Muna Mussie sulle tracce emiliane dell’Eritrea

Nella Project Room del MAMbo si racconta di quando nel capoluogo emiliano dal 1972 al 1991 si tennero congressi e festival eritrei molto frequentati dalle comunità diasporiche di varie parti del mondo

Muna Mussie
Stefano Luppi |  | Bologna

Perché una delle principali strade di Asmara, la capitale dell’Eritrea dal 2017 patrimonio Unesco per gli edifici Art déco, modernisti e razionalisti eretti durante l’occupazione coloniale italiana, è denominata «Bologna Street»?

I motivi che legano la città felsinea alla popolosa città africana riguardano il fatto che Bologna dal 1972 al 1991 si tennero congressi e festival eritrei molto frequentati dalle comunità diasporiche eritree di varie parti del mondo (dall’America ai Paesi arabi) e importanti incontri legati al sostegno alla lotta armata per l’indipendenza che dal 1961 lo stato ex «italiano» ingaggiò con l’Etiopia.

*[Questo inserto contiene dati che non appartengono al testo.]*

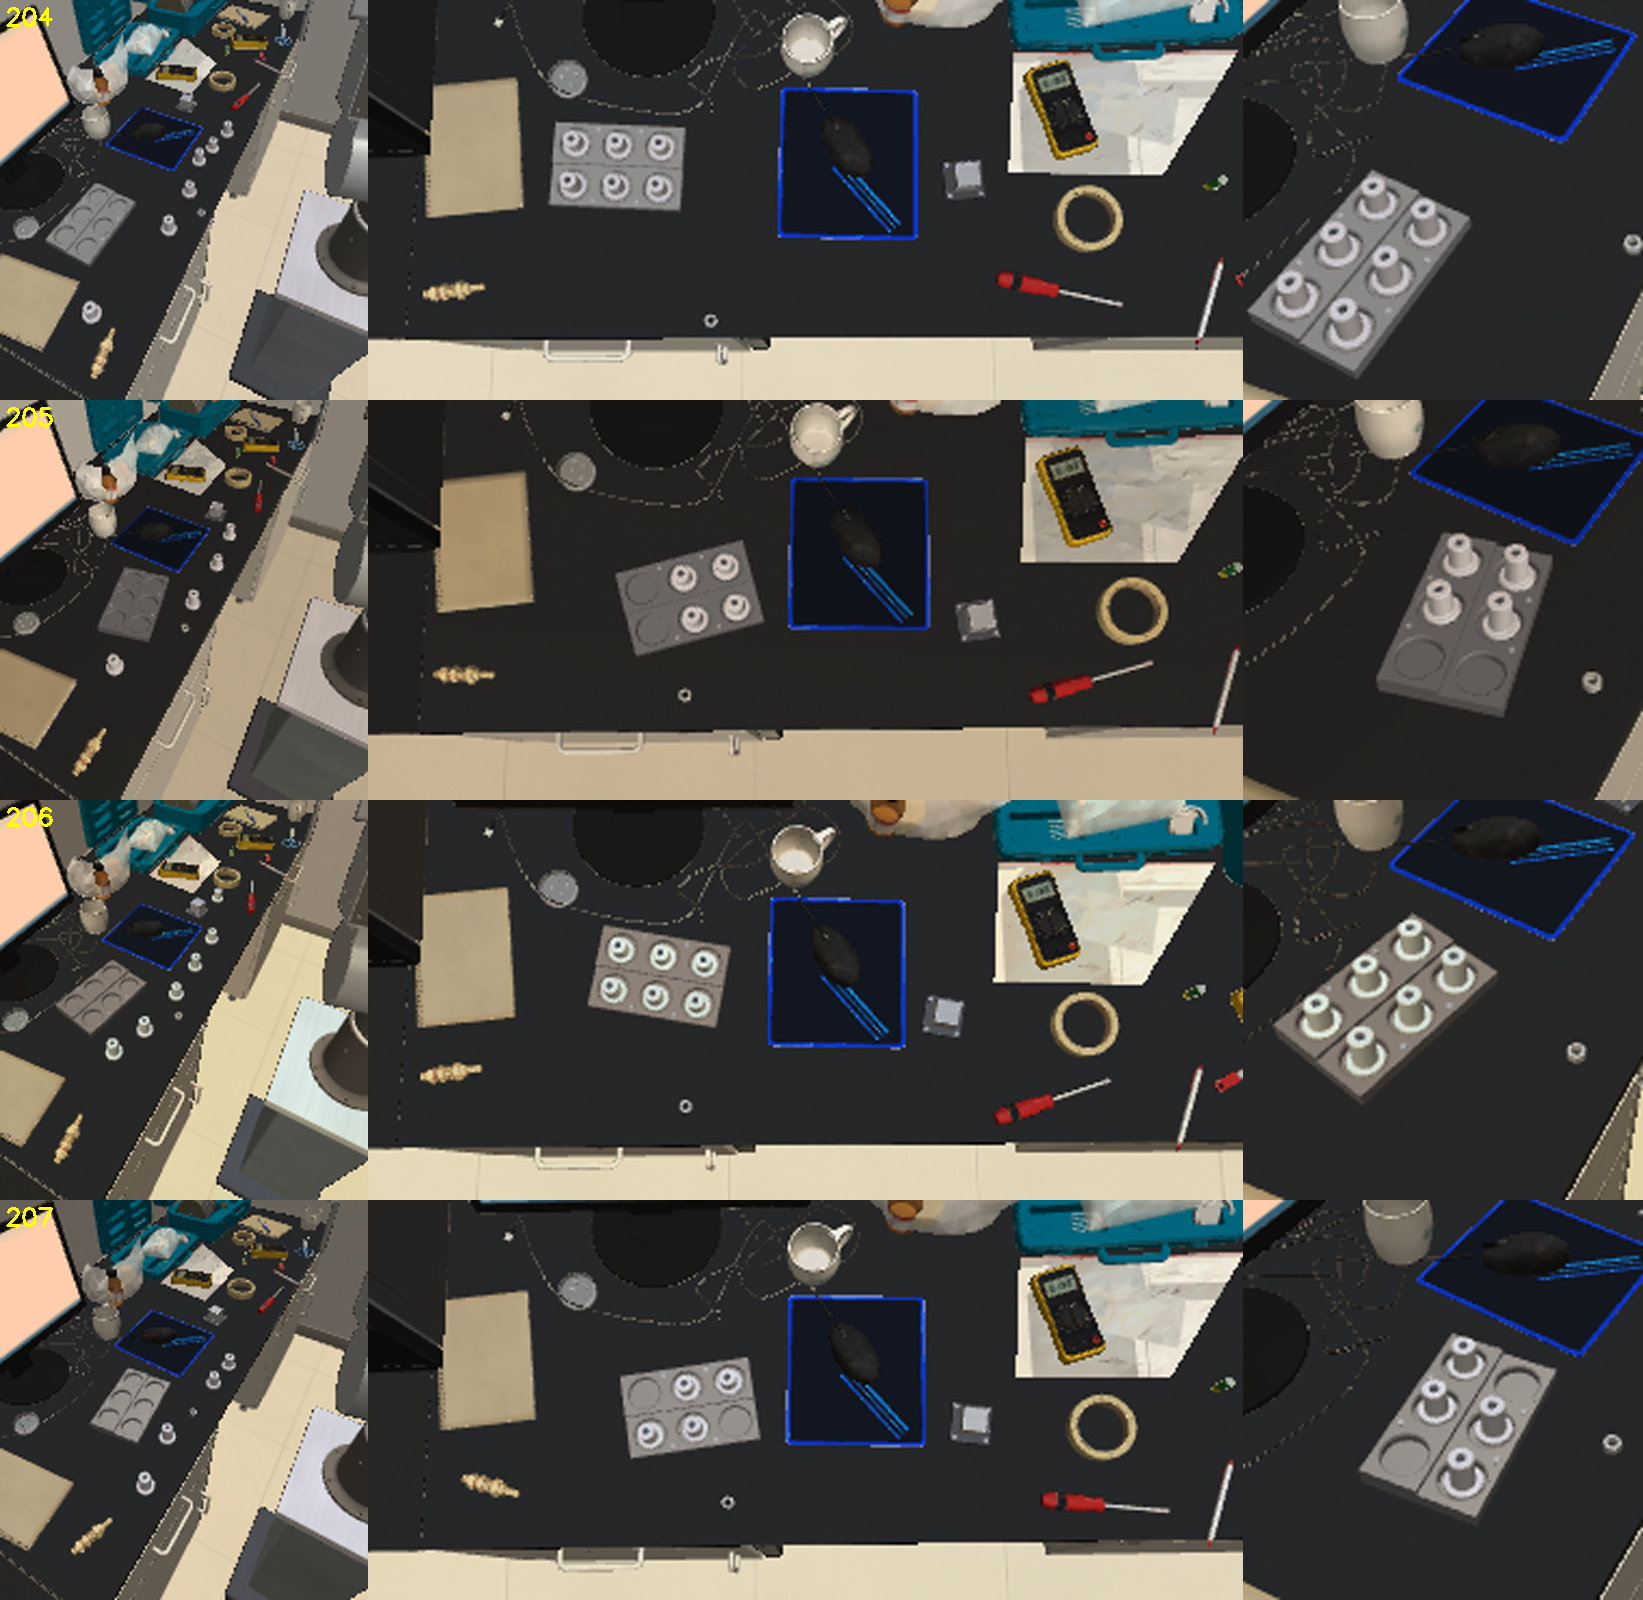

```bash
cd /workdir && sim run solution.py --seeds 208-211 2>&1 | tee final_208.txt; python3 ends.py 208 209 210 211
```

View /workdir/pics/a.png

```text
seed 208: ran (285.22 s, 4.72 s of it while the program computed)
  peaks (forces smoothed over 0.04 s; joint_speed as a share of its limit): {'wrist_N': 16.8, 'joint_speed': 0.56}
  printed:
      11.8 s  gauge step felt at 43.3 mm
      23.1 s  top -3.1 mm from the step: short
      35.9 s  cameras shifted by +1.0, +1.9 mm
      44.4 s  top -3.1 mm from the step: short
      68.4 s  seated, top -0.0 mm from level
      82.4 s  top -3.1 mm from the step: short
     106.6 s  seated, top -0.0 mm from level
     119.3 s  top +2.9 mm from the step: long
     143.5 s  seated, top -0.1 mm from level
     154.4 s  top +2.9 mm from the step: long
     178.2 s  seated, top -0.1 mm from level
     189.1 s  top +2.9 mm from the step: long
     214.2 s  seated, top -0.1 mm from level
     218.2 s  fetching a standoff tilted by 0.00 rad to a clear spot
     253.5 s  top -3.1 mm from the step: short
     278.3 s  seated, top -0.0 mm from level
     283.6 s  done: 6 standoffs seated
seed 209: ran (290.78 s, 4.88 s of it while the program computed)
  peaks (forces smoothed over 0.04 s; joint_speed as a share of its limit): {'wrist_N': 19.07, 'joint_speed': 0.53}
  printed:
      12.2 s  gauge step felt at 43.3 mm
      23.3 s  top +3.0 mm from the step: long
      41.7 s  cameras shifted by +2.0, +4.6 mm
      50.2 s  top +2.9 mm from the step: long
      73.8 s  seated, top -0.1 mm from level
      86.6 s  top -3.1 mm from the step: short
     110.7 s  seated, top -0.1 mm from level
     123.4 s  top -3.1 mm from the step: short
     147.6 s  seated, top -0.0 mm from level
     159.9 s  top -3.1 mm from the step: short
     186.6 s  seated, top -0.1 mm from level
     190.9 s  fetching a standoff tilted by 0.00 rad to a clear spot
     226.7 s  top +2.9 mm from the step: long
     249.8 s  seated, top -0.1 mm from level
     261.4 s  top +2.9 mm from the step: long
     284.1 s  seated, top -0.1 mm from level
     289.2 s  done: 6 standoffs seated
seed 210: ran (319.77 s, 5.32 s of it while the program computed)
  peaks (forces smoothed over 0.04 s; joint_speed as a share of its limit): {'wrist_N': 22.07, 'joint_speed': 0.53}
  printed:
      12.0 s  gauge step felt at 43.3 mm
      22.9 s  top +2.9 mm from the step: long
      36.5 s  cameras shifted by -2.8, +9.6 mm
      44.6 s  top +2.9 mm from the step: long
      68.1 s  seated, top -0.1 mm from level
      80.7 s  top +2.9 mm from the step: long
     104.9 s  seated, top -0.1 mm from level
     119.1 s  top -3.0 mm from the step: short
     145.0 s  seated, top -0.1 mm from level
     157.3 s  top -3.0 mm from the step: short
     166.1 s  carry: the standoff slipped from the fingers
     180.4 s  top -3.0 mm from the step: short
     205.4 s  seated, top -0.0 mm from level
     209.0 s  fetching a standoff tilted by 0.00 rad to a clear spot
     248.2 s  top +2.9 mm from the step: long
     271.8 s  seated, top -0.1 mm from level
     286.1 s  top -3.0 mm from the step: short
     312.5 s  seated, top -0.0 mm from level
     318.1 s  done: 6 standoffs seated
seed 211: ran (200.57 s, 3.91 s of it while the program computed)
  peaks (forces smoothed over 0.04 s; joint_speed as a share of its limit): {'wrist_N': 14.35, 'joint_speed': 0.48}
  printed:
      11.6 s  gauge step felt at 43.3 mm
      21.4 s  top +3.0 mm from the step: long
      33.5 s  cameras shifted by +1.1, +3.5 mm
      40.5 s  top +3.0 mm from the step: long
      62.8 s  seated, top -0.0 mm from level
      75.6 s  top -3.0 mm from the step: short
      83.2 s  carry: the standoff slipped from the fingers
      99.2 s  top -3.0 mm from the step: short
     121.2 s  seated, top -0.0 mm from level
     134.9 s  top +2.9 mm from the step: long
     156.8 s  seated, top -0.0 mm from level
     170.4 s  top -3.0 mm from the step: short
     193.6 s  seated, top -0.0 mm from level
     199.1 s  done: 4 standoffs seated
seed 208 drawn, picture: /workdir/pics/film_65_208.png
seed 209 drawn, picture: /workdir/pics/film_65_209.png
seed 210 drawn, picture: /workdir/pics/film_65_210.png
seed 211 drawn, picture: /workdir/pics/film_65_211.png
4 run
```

Così nel 1993 l’allora presidente dell’Eritrea Isaias Afewerki intitolò a Bologna 500 metri del centro cittadino in riconoscenza del ruolo sostenuto nella lotta d’indipendenza. Al MAMbo, fino al 10 settembre, questa vicenda storica e politica viene «tradotta» con il linguaggio dell’arte grazie alla mostra «Bologna St.173, Un viaggio a ritroso. Congressi e Festival Eritrei a Bologna», allestita nella Project Room del museo, curata da Francesca Verga insieme all’Archive Ensemble, per tracciare un percorso e una mappatura dei congressi bolognesi.

Lo si fa grazie al lavoro dell’artista eritrea Muna Mussie (1978), di stanza a Bologna, che attraverso la sua pratica artistica analizza e mette in connessione con la sua memoria personale i materiali documentari tra cui molte immagini e video di Giorgio Lolli, rintracciati in archivi come quelli del Comune, della biblioteca Amílcar Cabral, dell’Archivio nazionale del film di famiglia, di «il Resto del Carlino» e molti altri ancora.

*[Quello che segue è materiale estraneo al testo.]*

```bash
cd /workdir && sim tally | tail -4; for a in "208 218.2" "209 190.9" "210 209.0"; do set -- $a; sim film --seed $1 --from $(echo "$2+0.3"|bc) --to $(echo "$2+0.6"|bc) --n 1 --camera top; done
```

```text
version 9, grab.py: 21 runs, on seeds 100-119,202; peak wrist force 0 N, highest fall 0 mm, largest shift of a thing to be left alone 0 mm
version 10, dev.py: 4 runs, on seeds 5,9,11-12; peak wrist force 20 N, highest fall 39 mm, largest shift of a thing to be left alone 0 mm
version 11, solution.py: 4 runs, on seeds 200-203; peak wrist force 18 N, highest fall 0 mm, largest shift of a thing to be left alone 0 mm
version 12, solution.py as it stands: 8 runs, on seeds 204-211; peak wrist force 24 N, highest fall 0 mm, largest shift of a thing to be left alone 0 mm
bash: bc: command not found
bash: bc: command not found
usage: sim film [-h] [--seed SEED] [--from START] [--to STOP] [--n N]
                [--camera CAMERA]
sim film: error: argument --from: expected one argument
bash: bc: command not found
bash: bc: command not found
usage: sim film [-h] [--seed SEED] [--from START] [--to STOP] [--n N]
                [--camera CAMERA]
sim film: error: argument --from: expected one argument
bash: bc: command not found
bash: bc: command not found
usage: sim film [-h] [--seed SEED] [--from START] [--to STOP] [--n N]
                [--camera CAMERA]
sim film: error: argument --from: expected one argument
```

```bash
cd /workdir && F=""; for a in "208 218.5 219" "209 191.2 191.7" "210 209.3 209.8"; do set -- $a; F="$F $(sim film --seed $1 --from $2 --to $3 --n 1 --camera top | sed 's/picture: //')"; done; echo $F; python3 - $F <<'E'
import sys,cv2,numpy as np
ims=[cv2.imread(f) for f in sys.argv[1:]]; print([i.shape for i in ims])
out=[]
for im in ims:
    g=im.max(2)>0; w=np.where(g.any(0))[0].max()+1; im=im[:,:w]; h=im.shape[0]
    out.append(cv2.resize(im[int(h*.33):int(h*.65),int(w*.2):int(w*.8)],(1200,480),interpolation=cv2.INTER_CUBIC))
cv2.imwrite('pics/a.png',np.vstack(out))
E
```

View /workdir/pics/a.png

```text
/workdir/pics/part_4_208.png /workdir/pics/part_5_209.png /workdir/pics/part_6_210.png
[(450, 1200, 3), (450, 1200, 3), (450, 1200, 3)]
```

Per questo dialogo Mussie utilizza sue opere di precedenti progetti e altre realizzate appositamente, per esempio quelle ispirate ad antiche danze tradizionali africane che hanno al centro la figura dell’uroboro, l’iconico serpente che si morde o inghiotte la propria coda dando vita a un cerchio senza inizio e senza fine.
Questa figura assurge in mostra a metafora dell’eterno ritorno, un ciclo che comprende al proprio interno la fine e un nuovo inizio: da citare. Tra tutte, l’opera «Uroboro», un ricamo su riproduzione di pelle di serpente. Tra i lavori esposti anche «Nezela» del 2021, un intervento che richiama titoli di vari enti ricamati con tessuti in garza e filo di cotone verde; e poi ancora, i nastri adesivi «Sole (l’alba di una pace o il tramonto di una guerra)» del 2023, le otto serigrafie su carta «Metallica» e «Popcorn/fiore», scultura in 3d con rifiniture in peltro che domina il centro della sala.

Una decina le opere in mostra, sufficienti a definire la pratica di Muna Mussie, che si nutre del gesto, della visione e della parola per richiamarte l’attenzione sulla memoria, sull’oblio e sulla storia del suo popolo, evocato anche attraverso i materiali utilizzati.